Certains proposent de parler d’alliance mosaïque et d’économie mosaïque, d’autres d’alliance sinaïtique et d’alliance mosaïque. L’avantage de cette deuxième formulation est qu’elle s’inscrit dans la continuité avec les théologiens de l’alliance du passé, son défaut est qu’elle pourrait laisser penser qu’il y a ici deux alliances séparées. Quoi qu’il en soit, gardons cela en tête alors que nous comparons ce que dit Kline et ce que disent les auteurs réformés qui le précèdent.

On peut se demander quel est le langage le plus proche du langage biblique. En réalité, je pense que Paul se rapproche plus du langage de Kline et que Moïse prend son sens technique chez lui tandis que dans l’épître aux Hébreux l’auteur semble y inclure le système sacrificiel et lui donner un sens plus large. Je ne développerai pas cela ici, mais là encore il faut être sensible à cette différence de langage pour concilier ce que dit Paul et ce que dit l’épître aux Hébreux.

Ici, et pour souligner la continuité entre la pensée de Kline et celle des réformés du passé, je rapporterai la remarque de Pierre-Sovann Chauny dans son mémoire sur la nouveauté de la nouvelle alliance[1] :

Le statut de l’alliance mosaïque joue un rôle crucial : chez les théologiens réformés, le degré de continuité de la nouvelle alliance avec l’ancienne est généralement strictement corrélé au degré de continuité de l’alliance sinaïtique avec l’alliance abrahamique.
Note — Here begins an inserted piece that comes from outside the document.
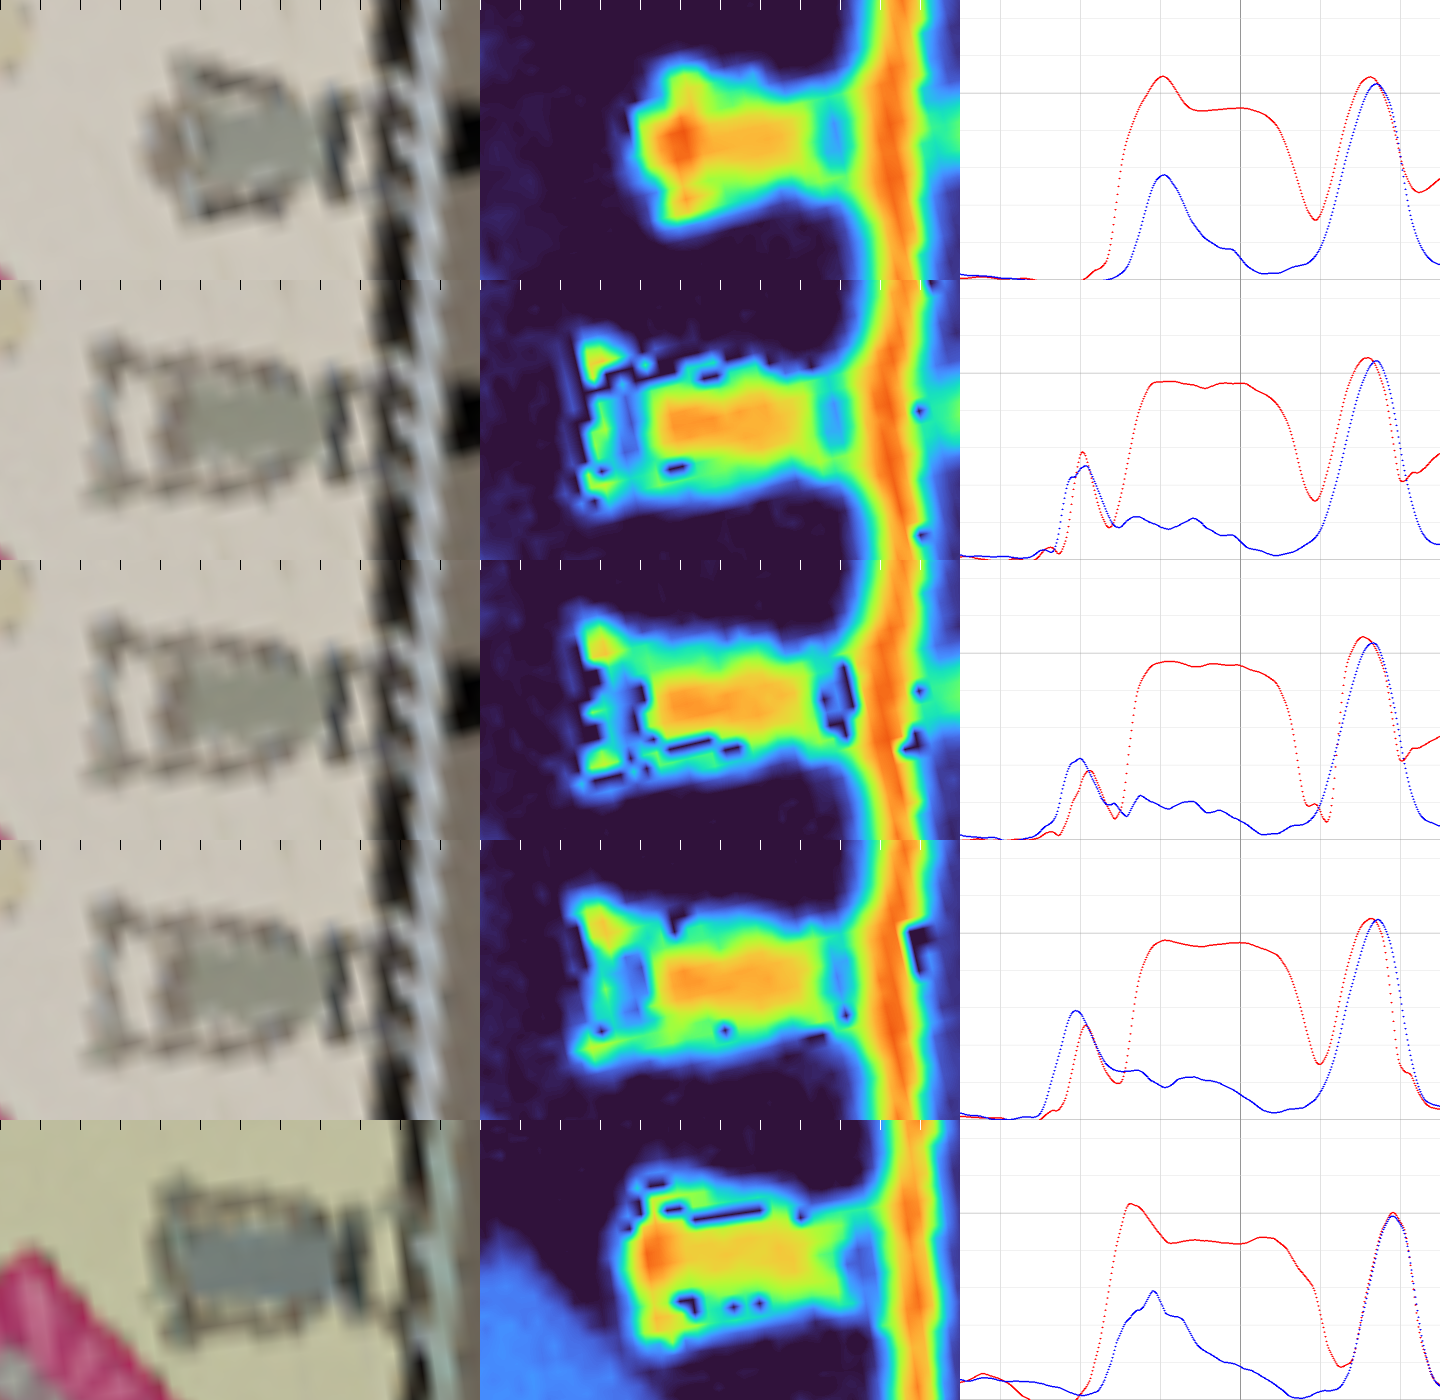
Là où Moïse reprend Abraham, la nouvelle alliance reprend l’ancienne. La continuité entre l’alliance mosaïque et la nouvelle alliance existe simplement parce qu’il y a continuité entre Moïse et Abraham et que la nouvelle alliance accomplit la promesse à Abraham.”

(Extrait d’un futur livre !)

Nous le voyons donc, l’alliance mosaïque a deux niveau. Au niveau de la substance, elle administre la grâce aux croyants de l’ancienne alliance, comme la Bible ne cesse de le montrer; mais elle comporte, à un autre niveau (national), une réaffirmation du principe des oeuvres. Comme nous l’avons dit ailleurs, cette réaffirmation est typologique et temporaire. Les sections de l’alliance qui font appel au principe “faites ceci et vous vivrez” et qui lient le fait de demeurer dans le pays à l’obéissance du peuple sont une réaffirmation du principe des oeuvres tandis que les sections qui promettent la grâce de Dieu de façon inconditionnelle, qui illustrent son pardon par des sacrifices ou qui prolongent l’alliance avec Abraham sont la substance de l’alliance : la grâce. La continuité entre Abraham et Moïse est rendu explicite par le fait que ces deux alliances aient le même signe : la circoncision (Jean 7 :22).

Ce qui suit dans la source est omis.